NewsLetter N° 2/Settembre 2006 A cura dell'Associazione "I Popolari"
LIEVITO
Nessuno resti indietro nel cammino Chianciano, Orvieto, Roma e ancora Orvieto. Il dibattito sul nuovo partito, il partito democratico, sta entrando in una fase importante. Nella discussione – rigorosa e prospettica – sta prendendo forma il “come” dovrà essere il nuovo partito ed anche, in una certa misura, il “quando” . Appare evidente, però, che tra le diverse sensibilità politiche dei “soci fondatori”, partiti ma non solo, restano distanze e differenze significative sia per quanto riguarda i punti di partenza che per l'approdo. Ma le distanze e le differenze, oggi più di ieri, sono sul tavolo e ben scoperte. Anche per questo i convegni e i seminari di queste settimane ci consegnano l’onere e l'onore di lavorare sui contenuti con maggior impegno e ci indicano le strade da non percorre affinché nessuno resti indietro nel cammino. Occorrerà quindi tempo, prudenza, rispetto delle diverse culture di appartenza e soprattutto nessuna ansia organizzativista affinché il Partito democratico diventi adulto.

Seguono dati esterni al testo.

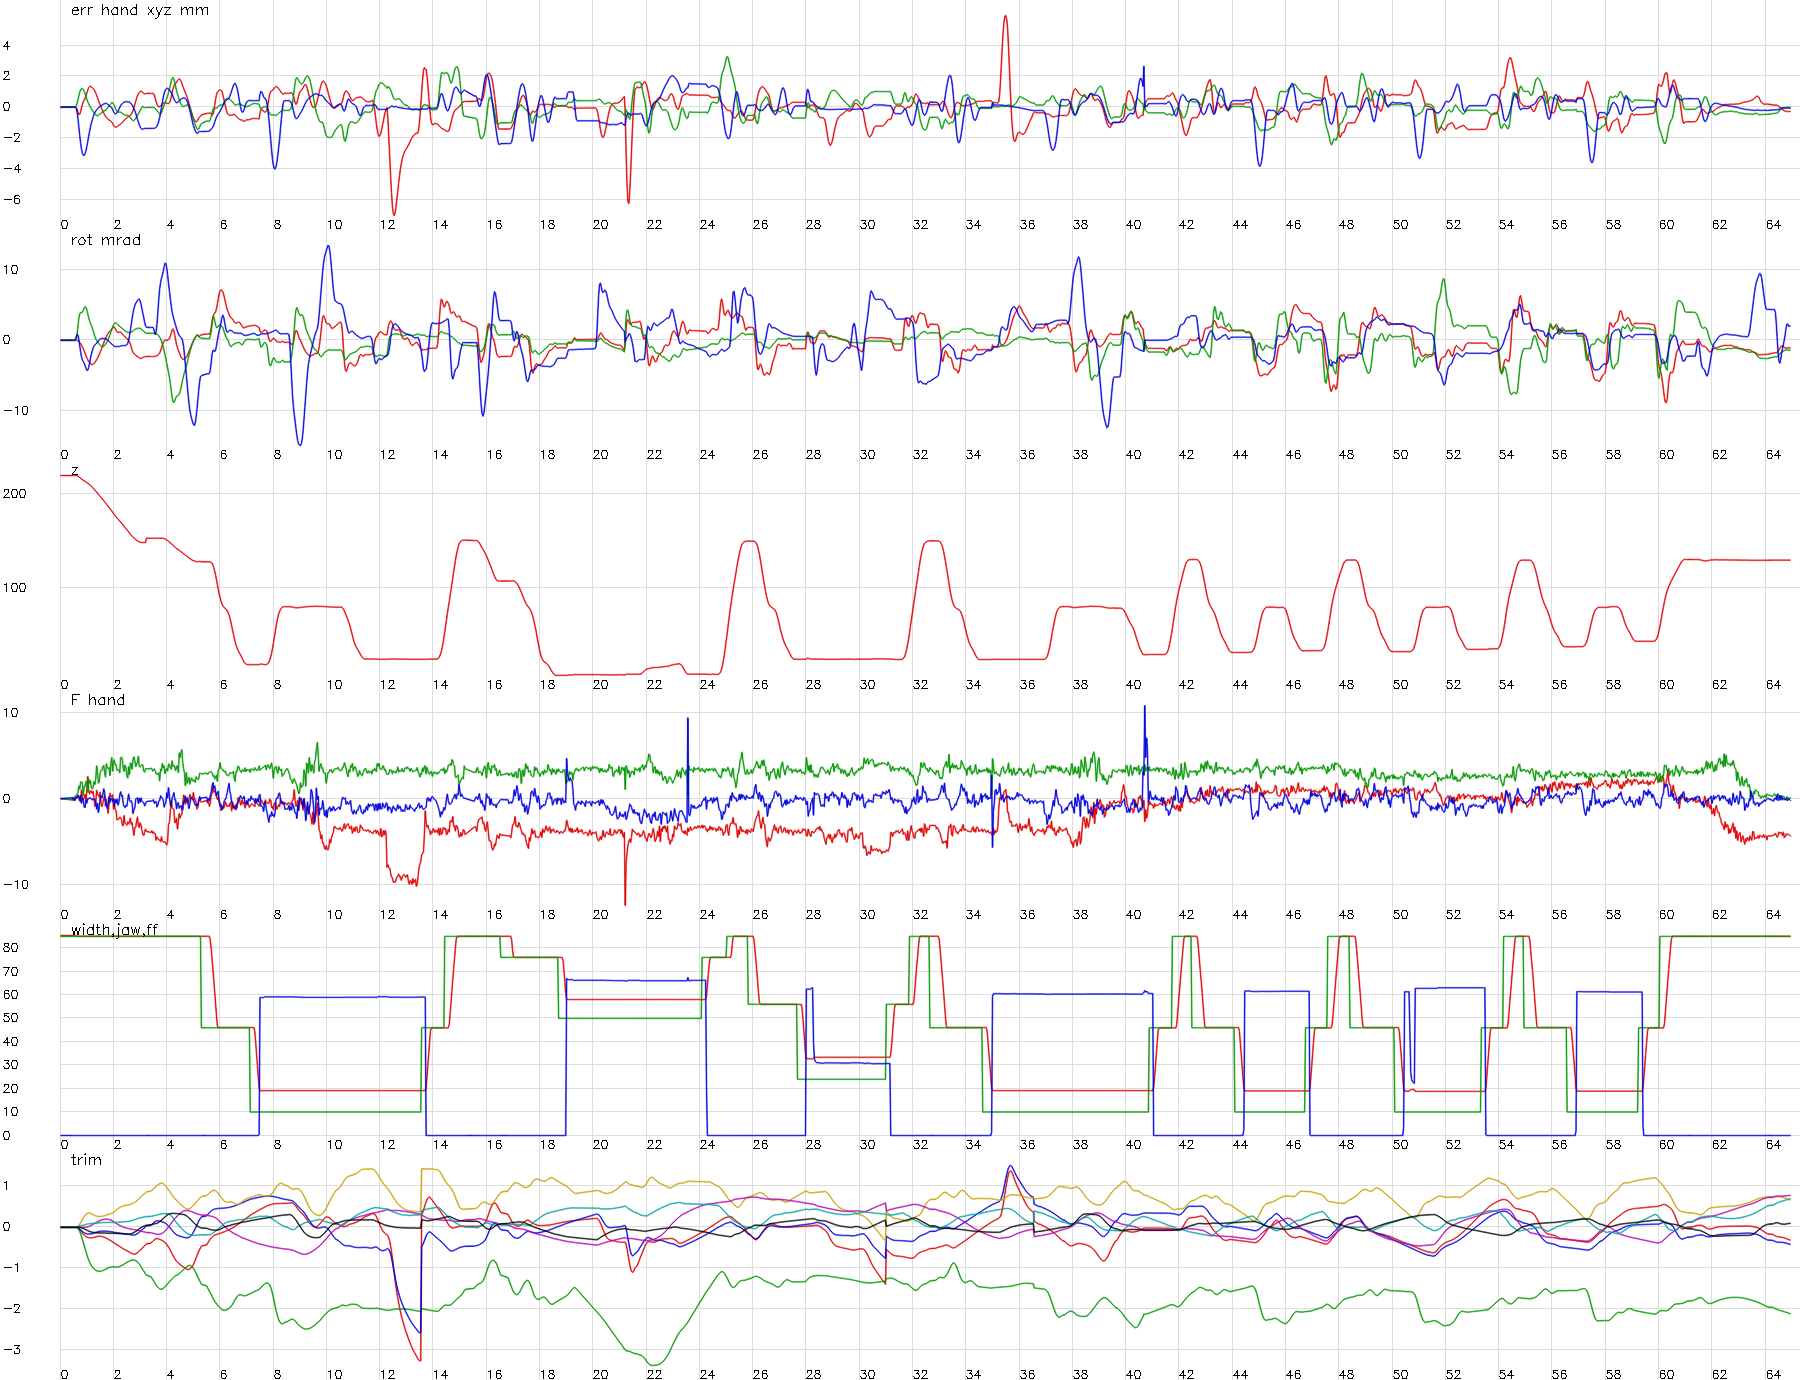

-------------------------------------------------------- Info Sul sito www.ipopolari.com al link "Speciale Chianciano" sono già disponibili gli interventi di apertura del convegno del 29-30 settembre e 1 ottobre di Pierluigi Castagnetti e Pietro Scoppola. La prossima settima saranno messi in linea file audio degli interventi e successivamente le trascrizioni. ----------------------------------------------------------
IL PUNTO
Verso il nuovo partito /1 di Dario Franceschini Uno dei timori più forti nei confronti della prospettiva del partito democratico sembra essere quello della perdita di identità politica e culturale dei cattolici democratici. Io ritengo invece che la costituzione del nuovo soggetto unitario rappresenti una opportunità. L’occasione per dare nuova linfa ad una storia, per far sì che non venga vissuta in maniera museale e meramente commemorativa. l’identità cattolico-democratica, quella che gli elettori devono immediatamente riconoscere, oggi si fonda, più che su incrollabili assunti ideologici, sui programmi e sulle cose che si fanno, sulle decisioni concrete che incidono nella vita delle persone. L’elaborazione chiara di nostre proposte è il modo migliore di ... [segue]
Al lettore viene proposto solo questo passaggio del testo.